Apart from eliminating 8086-style 16-bit real mode, and 80286-style 16-bit protected mode, it would also remove 32-bit ring zero, and completely remove protection rings one and two from the architecture.
Just in case the distinction between the x86 protection rings has temporarily slipped your mind, we explained them and how they work in part one of our brief history of virtualization in 2011. Quickly though: ring zero is where an OS typically lives, and ring three is where apps run.
Intel's developer note suggests:
This parallels the way The Reg FOSS desk put it a dozen years back:
As it happens, both of these are operating systems of which we're quite fond. But to be honest, losing direct support for either of them on future hardware isn't going to inconvenience anybody. They, and any other operating system which starts in 16-bit mode – such as DOS or Windows 9X – won't even boot on any contemporary UEFI machine anyway.
Losing ring zero in 32-bit mode means that you wouldn't be able to run an x86-32 hypervisor – but again, nobody is going to want to do that when a 64-bit one offers you so much more memory.
When we initially read this proposal, we thought that it also meant eliminating x86-32 mode entirely, but that's not the case. It will just be significantly more limited.
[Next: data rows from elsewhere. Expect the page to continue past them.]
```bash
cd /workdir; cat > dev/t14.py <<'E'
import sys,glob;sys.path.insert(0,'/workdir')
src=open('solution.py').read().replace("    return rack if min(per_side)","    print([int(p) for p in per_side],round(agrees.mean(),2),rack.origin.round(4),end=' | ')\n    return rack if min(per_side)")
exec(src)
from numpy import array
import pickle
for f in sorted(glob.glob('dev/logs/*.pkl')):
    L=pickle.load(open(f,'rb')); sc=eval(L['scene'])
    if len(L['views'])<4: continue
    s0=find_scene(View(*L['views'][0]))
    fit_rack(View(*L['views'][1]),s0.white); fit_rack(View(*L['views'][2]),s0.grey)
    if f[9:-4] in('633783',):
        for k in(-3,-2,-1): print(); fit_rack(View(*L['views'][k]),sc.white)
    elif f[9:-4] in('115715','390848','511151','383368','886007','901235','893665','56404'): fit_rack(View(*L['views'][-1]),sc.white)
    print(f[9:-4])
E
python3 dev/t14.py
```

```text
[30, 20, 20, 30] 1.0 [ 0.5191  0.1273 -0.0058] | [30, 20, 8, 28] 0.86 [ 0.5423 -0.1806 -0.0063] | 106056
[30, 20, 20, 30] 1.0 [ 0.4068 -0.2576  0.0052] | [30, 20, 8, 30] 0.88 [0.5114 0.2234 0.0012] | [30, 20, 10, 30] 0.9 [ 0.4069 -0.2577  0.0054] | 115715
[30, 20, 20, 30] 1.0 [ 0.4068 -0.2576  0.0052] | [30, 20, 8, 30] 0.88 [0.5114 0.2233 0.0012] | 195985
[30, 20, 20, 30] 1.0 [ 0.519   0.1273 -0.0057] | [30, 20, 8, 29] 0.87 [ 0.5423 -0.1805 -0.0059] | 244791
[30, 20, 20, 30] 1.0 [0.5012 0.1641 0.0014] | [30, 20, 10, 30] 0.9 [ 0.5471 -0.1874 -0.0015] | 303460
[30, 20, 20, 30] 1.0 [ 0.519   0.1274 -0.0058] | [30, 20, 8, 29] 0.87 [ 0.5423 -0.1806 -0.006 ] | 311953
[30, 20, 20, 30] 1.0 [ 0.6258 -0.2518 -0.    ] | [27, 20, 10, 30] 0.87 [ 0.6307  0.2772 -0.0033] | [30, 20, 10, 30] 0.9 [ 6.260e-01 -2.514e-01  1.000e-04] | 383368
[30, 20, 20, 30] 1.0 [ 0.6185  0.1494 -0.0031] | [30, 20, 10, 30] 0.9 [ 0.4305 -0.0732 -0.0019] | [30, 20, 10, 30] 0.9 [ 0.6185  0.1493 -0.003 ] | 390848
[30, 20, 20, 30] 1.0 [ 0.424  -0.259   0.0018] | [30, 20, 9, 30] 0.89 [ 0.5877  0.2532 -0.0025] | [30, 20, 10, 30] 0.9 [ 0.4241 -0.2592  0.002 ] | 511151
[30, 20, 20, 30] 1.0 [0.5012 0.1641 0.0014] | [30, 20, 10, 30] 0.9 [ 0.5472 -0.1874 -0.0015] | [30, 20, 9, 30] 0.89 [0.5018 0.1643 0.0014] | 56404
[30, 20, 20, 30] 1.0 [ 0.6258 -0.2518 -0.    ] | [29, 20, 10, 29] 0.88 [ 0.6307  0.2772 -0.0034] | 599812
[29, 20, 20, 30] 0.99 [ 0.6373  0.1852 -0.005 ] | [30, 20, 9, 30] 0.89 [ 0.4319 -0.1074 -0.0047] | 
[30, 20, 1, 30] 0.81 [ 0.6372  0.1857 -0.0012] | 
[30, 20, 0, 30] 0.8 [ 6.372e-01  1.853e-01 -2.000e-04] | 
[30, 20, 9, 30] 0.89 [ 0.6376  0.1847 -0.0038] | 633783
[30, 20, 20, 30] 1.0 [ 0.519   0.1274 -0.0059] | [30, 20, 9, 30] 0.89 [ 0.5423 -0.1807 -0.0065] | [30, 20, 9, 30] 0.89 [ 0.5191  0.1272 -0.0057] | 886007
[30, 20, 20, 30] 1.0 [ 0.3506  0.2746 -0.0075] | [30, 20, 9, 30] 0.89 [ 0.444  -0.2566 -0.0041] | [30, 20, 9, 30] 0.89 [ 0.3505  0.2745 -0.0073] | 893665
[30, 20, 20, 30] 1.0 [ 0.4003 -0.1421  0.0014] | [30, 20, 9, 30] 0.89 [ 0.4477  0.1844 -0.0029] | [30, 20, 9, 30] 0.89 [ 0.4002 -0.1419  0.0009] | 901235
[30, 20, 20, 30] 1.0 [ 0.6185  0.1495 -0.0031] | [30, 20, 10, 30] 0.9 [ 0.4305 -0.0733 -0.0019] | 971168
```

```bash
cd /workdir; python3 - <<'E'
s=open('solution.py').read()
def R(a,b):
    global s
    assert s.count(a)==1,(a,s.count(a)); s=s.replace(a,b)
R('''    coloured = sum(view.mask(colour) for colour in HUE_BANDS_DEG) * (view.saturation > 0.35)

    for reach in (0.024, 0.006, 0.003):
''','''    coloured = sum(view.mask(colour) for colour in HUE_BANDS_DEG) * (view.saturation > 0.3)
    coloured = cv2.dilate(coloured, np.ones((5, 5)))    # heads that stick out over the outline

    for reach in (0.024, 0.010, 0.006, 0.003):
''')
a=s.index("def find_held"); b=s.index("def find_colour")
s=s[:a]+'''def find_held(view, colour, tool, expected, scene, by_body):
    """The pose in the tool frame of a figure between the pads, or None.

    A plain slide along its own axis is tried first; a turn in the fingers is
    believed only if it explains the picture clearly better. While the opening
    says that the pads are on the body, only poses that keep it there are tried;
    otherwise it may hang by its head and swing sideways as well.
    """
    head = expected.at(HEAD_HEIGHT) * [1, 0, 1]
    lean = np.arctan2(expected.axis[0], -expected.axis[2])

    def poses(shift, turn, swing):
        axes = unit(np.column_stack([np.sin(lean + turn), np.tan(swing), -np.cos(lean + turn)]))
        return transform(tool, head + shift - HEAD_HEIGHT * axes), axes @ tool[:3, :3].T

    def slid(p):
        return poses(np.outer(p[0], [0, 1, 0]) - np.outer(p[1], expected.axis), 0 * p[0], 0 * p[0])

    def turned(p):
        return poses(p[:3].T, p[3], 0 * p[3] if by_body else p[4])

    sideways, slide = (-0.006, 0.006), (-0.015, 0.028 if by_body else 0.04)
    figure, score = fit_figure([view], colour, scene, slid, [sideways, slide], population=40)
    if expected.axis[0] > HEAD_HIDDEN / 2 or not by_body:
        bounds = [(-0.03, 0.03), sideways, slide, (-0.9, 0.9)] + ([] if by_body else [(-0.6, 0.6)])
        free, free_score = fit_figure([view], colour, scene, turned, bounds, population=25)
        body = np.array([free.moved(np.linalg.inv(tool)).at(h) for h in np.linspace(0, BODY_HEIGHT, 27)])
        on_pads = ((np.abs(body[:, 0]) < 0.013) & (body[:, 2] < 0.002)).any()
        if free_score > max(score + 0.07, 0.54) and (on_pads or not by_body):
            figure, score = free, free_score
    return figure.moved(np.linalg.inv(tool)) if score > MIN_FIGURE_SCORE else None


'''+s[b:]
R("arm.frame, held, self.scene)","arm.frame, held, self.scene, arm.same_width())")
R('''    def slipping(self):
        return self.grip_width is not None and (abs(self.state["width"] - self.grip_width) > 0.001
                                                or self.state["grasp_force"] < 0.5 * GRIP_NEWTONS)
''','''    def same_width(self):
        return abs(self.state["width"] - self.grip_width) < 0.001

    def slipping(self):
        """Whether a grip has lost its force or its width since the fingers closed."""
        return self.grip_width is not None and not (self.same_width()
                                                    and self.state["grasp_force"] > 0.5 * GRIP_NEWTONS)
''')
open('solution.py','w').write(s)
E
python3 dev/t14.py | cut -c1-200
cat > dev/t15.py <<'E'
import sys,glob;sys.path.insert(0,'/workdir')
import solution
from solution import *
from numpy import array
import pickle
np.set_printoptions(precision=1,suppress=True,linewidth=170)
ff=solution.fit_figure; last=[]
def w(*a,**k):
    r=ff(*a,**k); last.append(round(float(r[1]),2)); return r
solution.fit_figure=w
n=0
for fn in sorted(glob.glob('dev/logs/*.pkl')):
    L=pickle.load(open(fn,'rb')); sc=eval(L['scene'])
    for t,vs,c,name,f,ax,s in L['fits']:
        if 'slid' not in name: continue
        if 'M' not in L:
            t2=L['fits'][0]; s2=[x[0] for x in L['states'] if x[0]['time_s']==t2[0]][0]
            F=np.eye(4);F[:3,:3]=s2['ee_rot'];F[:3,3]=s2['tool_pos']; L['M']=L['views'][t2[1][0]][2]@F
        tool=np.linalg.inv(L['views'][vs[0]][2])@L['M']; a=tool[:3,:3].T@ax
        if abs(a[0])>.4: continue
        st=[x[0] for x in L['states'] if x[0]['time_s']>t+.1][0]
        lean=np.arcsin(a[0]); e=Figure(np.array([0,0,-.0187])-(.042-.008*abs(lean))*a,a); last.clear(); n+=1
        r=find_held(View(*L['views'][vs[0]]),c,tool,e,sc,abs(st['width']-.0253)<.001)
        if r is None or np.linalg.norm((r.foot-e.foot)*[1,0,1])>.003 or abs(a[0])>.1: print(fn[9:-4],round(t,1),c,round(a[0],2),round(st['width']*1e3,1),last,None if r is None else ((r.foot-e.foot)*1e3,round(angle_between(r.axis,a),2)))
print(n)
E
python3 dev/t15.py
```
It will still be possible to start up an x86-32 operating system inside a VM – these have to emulate system firmware in any case, alongside the emulated graphics cards, network cards and so on that they must provide.
You will also still be able to run x86-32 binaries and apps in ring three on your 64-bit OS in ring zero – so long as the operating system provides the appropriate libraries and APIs, of course. They nearly disappeared from Ubuntu a few years back, and it still might happen. What X86S really means is removing the ability to boot 32-bit systems on bare metal. UEFI has already effectively eliminated the ability to boot 16-bit operating systems on bare metal, and barely anybody noticed.
Similarly, it's quite hard to run DOS software on a modern 64-bit system, because back at the turn of the 21st century, AMD's x86-64 removed the VM86 mode used for running real-mode code while an x86-32 chip is in 32-bit protected mode. VM86 mode was introduced with the 80386DX in 1987, disappeared about 20 years ago … and virtually nobody has noticed.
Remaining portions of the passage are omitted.